I fully appreciate that China has invested oodles of time and money and other resources to show the world how far it has come, and I hate that I am coming off as bashing China - but fireworks and fancy buildings can't take the place of actual meaningful reforms in the things that matter.

But those fancy buildings - especially to me as a former almost-architect - mama like.

2.05.2008

firsts

On my way home from work last night, I saw two things that I had never seen before in Japan, and never thought I would see.

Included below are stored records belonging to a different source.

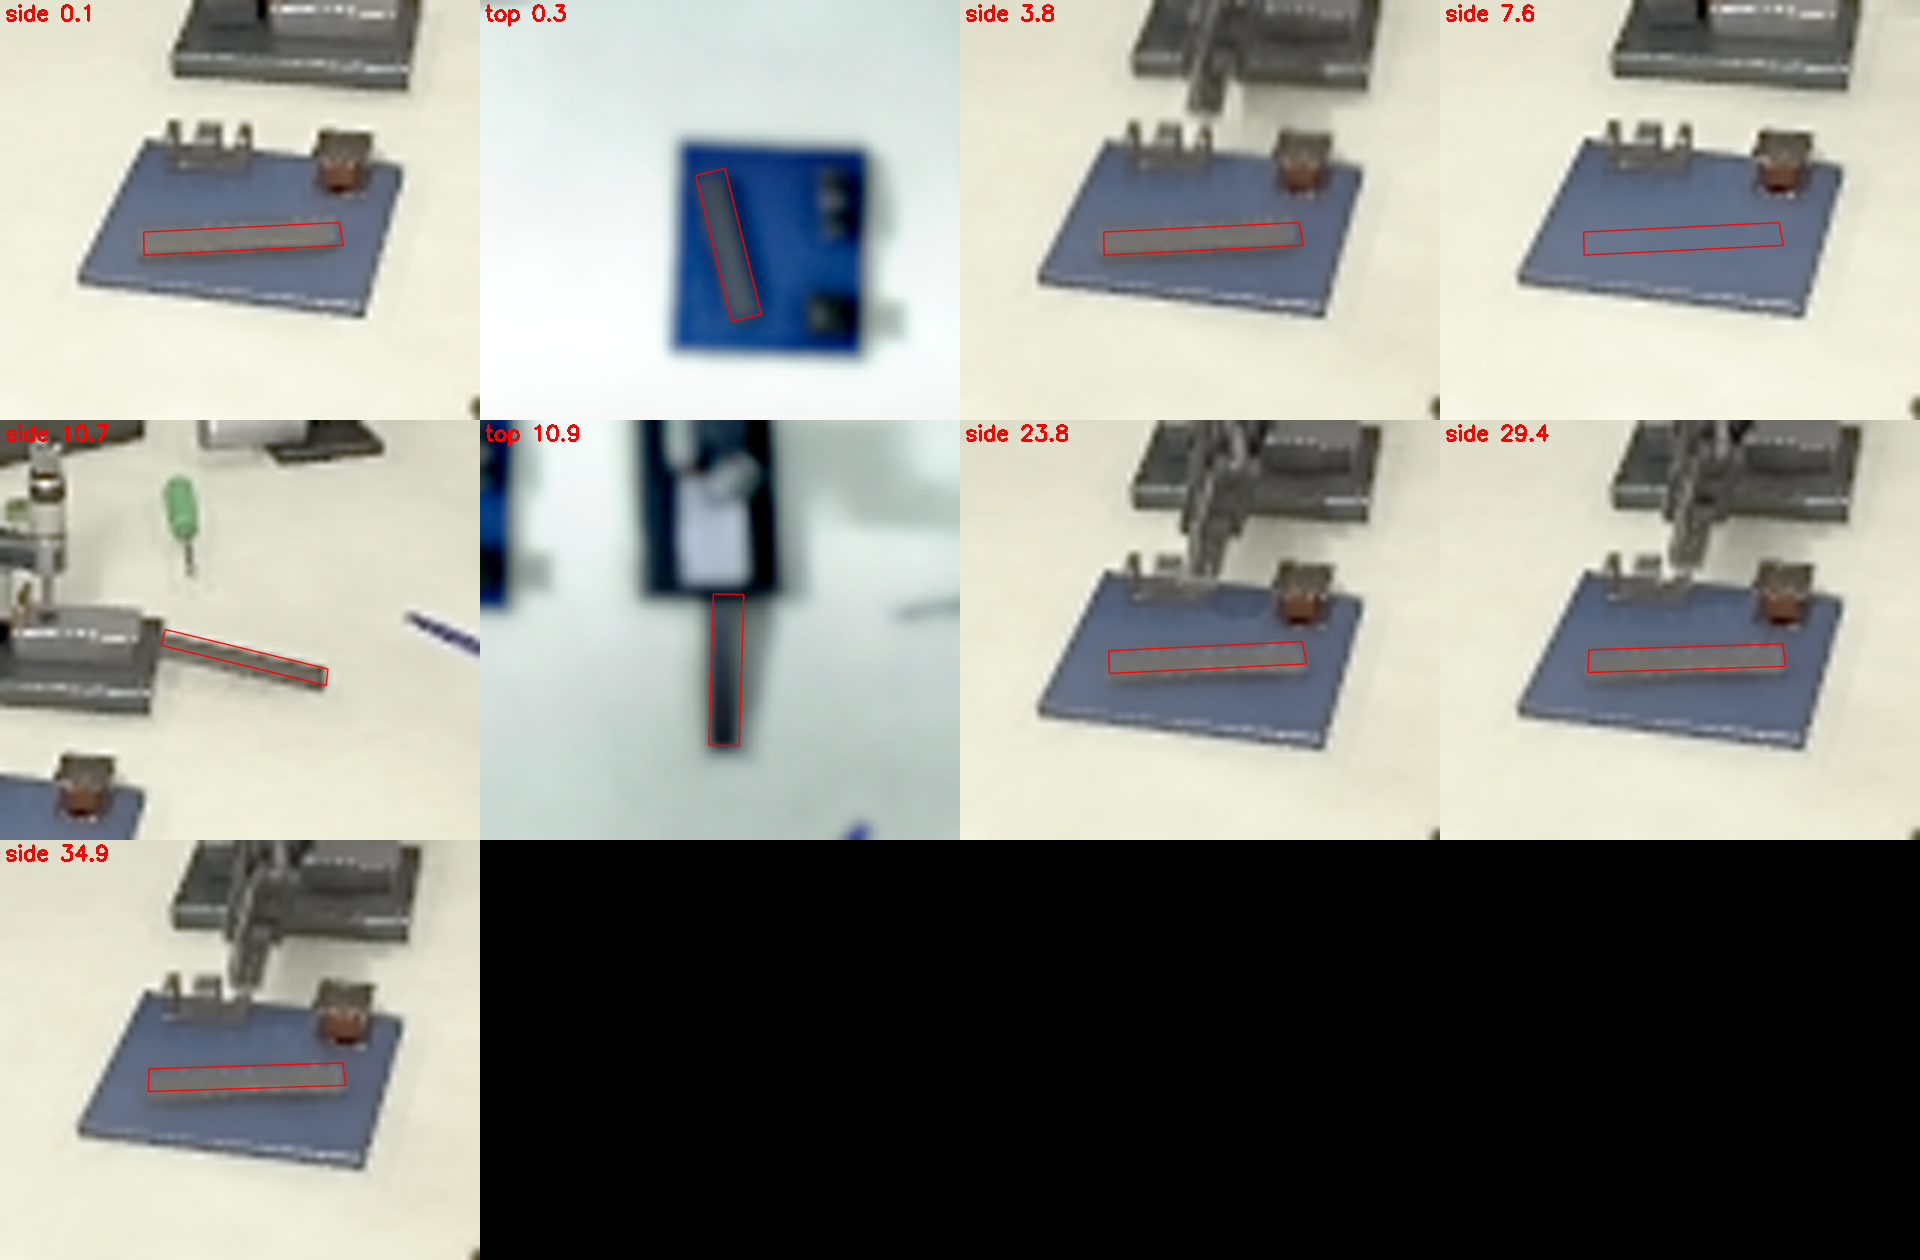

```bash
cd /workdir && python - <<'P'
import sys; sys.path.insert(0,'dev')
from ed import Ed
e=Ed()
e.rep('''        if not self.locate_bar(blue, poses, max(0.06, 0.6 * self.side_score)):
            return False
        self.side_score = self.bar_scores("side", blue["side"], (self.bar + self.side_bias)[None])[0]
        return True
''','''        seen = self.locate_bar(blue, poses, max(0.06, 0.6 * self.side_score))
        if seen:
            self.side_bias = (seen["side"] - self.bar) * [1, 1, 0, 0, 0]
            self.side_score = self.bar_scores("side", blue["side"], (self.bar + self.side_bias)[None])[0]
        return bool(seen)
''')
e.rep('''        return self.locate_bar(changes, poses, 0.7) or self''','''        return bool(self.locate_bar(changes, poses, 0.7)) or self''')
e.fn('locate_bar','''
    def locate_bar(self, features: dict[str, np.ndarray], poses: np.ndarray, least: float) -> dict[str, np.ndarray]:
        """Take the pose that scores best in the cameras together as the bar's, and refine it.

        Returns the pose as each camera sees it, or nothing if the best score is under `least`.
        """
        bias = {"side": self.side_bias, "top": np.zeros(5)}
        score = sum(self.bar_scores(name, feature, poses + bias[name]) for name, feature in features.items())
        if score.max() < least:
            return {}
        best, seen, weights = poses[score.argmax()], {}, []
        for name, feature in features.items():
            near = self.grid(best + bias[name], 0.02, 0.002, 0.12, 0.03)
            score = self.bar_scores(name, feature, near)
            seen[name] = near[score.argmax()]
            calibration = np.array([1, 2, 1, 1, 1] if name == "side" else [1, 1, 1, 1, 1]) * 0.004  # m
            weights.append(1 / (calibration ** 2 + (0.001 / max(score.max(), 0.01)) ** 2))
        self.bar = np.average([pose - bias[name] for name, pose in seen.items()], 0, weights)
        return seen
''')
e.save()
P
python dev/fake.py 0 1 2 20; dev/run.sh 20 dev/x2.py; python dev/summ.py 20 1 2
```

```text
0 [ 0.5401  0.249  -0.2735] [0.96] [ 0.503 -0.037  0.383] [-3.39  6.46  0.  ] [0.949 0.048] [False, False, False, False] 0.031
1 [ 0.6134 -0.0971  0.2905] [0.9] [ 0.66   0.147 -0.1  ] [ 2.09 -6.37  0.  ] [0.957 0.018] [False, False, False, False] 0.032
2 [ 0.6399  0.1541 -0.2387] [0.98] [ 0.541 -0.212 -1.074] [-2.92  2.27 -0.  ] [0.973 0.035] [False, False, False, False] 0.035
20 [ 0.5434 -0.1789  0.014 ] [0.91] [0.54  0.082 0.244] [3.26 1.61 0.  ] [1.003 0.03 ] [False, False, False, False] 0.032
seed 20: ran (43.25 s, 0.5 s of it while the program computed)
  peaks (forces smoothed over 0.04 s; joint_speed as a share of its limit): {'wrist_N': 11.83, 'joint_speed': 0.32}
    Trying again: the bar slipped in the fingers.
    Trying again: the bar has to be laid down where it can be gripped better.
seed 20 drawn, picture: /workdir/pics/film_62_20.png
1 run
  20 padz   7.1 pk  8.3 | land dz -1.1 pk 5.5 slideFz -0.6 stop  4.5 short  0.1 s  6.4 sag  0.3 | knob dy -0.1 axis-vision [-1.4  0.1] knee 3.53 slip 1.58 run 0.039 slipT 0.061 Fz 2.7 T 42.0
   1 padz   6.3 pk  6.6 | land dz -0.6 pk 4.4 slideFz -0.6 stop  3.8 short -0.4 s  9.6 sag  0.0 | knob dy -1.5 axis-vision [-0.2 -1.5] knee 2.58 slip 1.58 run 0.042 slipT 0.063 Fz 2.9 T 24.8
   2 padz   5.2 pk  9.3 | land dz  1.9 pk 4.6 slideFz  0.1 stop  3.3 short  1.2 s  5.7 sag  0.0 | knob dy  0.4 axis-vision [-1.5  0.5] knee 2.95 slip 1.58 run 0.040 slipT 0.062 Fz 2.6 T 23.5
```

The first sight was on the subway ride. We pulled into a station, the doors opened, and in came a walking piece of MAN CANDY. I'm pretty sure my eyes involuntarily did that thing where they pop open for a second out of surprise and delight, then back to normal size because I'm suave and subtle like that. And then I silently gave thanks for peripheral vision so that I could stare without, you know, staring (ahem... hi P, you sexy beast, you!). There's no way he was native Japanese (sorry, no offense, but this guy looked nothing like a skinny girly-mon whose ass I could kick); he actually reminded me of Gabby's lawnboy-toy from Desperate Housewives. Allow me to illustrate:




Hellooooo nurse!


The second sight was, unfortunately, not so delightful. I came up the stairs from the subway, to the dead end of the street where my apartment is. There are usually a few cabs there, their drivers taking a break. And apparently, sometimes peeing. Because there, under a streetlamp, in the middle of the sidewalk a couple feet away from bushes that could have provided some cover, was a middle-aged man - perfectly sober as far as I could tell, and presumably the owner of one of the idling cabs - taking a leak. Gah!